Biogenic H2S and extracellular electron transfer resulted in two-coexisting mechanisms in 90/10 Cu-Ni alloy corrosion by a sulfate-reducing bacteria

The microbiologically influenced corrosion (MIC) of 90/10 copper-nickel (Cu-Ni) alloy in the presence of anaerobic Desulfovibrio vulgaris was investigated in this work. The corrosion rate of the alloy varied remarkably with different energy starvation levels, which was attributed to various biogenic H2S concentrations and extracellular electron transfer (EET) by D. vulgaris. The biogenic H2S caused the degradation of passive films generated on the alloy. 20 ppm (w/w) riboflavin accelerated the weight loss of alloy by 52%. The EET routes resulted in localized corrosion of Ni contained in the alloy. Two types of MIC mechanisms coexisted in the 90/10 Cu-Ni alloy MIC by D. vulgaris.

Automated summary

This study investigates the microbiologically influenced corrosion (MIC) of 90/10 copper-nickel alloy in the presence of anaerobic Desulfovibrio vulgaris.
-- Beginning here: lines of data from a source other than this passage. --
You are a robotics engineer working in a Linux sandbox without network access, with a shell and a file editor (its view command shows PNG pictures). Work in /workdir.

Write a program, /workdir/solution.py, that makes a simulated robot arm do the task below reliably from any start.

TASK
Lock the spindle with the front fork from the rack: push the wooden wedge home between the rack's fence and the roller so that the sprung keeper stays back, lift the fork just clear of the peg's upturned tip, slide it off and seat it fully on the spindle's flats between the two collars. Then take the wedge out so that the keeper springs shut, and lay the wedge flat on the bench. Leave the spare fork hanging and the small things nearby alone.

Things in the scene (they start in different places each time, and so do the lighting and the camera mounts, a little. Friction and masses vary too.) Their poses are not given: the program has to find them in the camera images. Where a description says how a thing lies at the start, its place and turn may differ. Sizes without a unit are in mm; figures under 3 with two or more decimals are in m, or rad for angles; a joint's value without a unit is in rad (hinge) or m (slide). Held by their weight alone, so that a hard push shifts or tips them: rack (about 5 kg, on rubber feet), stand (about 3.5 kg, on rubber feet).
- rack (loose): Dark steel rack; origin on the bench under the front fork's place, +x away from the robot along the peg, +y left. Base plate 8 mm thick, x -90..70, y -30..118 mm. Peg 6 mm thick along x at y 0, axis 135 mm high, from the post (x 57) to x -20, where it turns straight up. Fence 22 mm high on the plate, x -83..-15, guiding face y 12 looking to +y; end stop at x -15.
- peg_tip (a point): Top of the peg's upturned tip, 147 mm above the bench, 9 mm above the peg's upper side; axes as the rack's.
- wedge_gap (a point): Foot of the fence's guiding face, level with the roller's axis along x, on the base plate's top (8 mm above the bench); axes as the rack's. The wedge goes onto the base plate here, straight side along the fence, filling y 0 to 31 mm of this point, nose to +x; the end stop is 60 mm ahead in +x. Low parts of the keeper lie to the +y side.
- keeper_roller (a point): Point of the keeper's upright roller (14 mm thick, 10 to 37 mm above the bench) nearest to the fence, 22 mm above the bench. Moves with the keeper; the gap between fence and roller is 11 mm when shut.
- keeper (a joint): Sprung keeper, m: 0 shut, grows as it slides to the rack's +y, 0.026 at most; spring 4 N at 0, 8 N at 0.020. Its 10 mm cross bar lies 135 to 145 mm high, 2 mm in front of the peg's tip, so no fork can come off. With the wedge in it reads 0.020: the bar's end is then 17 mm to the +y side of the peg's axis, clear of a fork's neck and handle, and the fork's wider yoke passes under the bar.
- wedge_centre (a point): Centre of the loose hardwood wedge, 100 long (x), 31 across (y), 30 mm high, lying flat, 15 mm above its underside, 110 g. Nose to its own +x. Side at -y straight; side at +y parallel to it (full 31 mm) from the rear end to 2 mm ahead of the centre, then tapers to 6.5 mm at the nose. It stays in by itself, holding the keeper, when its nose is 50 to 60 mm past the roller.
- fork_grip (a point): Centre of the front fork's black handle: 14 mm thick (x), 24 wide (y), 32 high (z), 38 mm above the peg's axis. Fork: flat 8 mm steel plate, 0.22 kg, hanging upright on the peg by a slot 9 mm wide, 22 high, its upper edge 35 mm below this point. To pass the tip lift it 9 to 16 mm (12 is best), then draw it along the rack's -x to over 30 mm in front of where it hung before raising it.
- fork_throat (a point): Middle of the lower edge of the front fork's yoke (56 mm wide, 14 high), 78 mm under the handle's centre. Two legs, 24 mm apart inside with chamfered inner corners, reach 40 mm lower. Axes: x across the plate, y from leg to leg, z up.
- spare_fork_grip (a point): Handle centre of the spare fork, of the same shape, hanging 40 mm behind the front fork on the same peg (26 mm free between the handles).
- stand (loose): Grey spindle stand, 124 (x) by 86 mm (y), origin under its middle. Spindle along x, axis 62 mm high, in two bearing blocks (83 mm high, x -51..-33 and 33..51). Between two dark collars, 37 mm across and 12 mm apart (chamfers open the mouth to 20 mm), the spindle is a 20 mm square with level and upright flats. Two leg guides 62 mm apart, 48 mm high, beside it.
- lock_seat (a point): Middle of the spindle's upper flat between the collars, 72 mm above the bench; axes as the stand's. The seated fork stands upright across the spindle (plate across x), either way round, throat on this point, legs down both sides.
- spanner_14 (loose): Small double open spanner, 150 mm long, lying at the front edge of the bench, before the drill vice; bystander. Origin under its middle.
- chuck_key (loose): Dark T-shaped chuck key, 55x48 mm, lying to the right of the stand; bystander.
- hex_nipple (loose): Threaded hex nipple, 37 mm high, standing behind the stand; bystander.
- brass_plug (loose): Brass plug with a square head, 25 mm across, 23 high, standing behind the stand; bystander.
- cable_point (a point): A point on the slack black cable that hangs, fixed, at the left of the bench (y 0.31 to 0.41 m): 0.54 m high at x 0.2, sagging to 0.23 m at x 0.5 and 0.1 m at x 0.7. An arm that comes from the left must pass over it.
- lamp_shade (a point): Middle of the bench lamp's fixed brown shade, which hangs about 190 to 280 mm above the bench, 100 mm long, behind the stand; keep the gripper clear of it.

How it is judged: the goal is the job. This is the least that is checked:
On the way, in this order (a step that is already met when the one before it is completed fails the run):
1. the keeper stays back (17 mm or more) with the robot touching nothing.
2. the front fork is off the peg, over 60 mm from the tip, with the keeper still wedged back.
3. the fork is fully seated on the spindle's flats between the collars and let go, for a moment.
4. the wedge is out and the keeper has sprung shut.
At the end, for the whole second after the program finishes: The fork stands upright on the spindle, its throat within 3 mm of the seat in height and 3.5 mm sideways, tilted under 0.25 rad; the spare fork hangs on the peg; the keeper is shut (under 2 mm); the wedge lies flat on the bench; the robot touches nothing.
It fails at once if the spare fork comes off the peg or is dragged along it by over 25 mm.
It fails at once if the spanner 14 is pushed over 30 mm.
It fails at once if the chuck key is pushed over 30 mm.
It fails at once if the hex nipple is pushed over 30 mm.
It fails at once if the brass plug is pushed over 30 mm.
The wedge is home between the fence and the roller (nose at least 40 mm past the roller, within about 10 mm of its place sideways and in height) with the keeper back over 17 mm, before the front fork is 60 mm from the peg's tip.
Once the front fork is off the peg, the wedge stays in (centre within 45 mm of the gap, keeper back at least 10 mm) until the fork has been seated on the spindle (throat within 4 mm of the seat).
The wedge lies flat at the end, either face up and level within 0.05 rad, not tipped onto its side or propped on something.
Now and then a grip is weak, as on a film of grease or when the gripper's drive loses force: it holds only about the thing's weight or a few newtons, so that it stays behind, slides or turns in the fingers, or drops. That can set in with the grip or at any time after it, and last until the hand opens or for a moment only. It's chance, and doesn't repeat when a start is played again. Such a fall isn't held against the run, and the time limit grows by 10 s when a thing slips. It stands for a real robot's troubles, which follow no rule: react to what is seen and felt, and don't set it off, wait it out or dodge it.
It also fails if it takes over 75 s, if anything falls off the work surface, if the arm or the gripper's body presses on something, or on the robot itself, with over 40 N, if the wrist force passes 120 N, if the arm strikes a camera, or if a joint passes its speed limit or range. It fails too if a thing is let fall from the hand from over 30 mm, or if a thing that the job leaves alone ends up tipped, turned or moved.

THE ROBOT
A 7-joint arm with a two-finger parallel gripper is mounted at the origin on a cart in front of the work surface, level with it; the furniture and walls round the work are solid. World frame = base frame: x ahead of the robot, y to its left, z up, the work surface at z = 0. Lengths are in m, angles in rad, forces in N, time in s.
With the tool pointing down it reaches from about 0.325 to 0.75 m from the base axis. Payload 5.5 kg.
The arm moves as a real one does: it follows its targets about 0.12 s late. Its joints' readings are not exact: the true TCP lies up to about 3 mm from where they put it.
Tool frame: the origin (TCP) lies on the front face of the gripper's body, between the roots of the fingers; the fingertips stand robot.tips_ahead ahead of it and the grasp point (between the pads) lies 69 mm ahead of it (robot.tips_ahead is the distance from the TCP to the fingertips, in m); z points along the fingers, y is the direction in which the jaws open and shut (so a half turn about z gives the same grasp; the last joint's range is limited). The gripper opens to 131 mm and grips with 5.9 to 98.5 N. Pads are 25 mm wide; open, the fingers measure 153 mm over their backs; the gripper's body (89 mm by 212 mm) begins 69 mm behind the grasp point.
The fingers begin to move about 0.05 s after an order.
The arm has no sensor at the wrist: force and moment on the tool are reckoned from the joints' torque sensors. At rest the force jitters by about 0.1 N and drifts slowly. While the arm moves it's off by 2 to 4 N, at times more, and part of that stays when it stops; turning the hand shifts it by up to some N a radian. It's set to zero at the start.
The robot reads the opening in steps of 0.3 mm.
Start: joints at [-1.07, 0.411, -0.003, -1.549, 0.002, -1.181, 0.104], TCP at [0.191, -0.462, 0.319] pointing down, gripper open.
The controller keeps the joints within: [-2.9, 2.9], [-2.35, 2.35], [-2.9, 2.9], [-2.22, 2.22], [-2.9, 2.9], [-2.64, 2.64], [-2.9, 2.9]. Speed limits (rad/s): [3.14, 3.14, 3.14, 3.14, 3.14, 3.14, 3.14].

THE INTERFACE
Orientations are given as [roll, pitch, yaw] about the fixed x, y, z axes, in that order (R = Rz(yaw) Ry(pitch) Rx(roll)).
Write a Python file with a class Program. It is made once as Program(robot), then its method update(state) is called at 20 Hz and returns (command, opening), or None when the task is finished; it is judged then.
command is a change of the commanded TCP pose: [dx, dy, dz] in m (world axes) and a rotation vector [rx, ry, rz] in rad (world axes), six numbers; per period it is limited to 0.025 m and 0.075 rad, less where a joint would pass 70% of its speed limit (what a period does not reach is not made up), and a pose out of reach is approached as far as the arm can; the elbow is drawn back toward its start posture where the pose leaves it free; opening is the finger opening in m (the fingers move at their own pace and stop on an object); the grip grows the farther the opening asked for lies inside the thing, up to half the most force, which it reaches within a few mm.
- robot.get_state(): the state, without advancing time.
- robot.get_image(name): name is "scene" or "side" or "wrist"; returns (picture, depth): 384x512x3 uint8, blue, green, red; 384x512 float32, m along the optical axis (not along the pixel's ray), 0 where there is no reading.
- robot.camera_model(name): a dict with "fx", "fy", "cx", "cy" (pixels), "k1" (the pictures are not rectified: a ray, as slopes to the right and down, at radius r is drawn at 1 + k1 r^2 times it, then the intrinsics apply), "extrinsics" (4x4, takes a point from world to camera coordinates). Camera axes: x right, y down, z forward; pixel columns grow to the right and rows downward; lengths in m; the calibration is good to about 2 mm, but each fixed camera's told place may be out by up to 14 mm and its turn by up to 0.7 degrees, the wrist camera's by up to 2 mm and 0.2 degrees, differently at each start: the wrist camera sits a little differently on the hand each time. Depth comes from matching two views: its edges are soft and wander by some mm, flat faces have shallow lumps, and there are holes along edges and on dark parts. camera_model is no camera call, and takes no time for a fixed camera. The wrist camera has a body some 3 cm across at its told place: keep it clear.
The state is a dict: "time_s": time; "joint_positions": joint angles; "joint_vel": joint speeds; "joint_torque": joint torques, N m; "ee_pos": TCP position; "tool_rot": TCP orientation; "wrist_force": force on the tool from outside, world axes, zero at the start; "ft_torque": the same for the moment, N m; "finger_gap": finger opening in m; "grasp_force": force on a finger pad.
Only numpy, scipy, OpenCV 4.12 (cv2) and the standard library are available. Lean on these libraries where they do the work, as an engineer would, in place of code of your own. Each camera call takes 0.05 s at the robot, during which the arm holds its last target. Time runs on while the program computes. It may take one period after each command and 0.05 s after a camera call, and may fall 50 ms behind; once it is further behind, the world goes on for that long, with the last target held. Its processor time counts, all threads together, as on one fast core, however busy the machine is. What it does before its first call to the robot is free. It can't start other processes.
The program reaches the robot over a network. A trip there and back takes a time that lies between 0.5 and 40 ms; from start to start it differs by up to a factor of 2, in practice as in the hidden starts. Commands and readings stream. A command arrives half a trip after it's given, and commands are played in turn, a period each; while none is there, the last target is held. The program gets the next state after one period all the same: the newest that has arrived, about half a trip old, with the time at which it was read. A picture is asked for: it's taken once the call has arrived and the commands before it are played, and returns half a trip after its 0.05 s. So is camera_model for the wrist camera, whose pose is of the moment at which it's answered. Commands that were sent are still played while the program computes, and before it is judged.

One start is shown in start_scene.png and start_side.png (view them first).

The corrosion rate of the alloy varies with different energy starvation levels due to varying biogenic H2S concentrations and extracellular electron transfer (EET) by D. vulgaris. Biogenic H2S causes degradation of the passive films generated on the alloy. The presence of 20 ppm riboflavin accelerates the weight loss of the alloy by 52%. The EET routes result in localized corrosion of the nickel component in the alloy. Two types of MIC mechanisms coexist in the 90/10 Cu-Ni alloy MIC by D. vulgaris.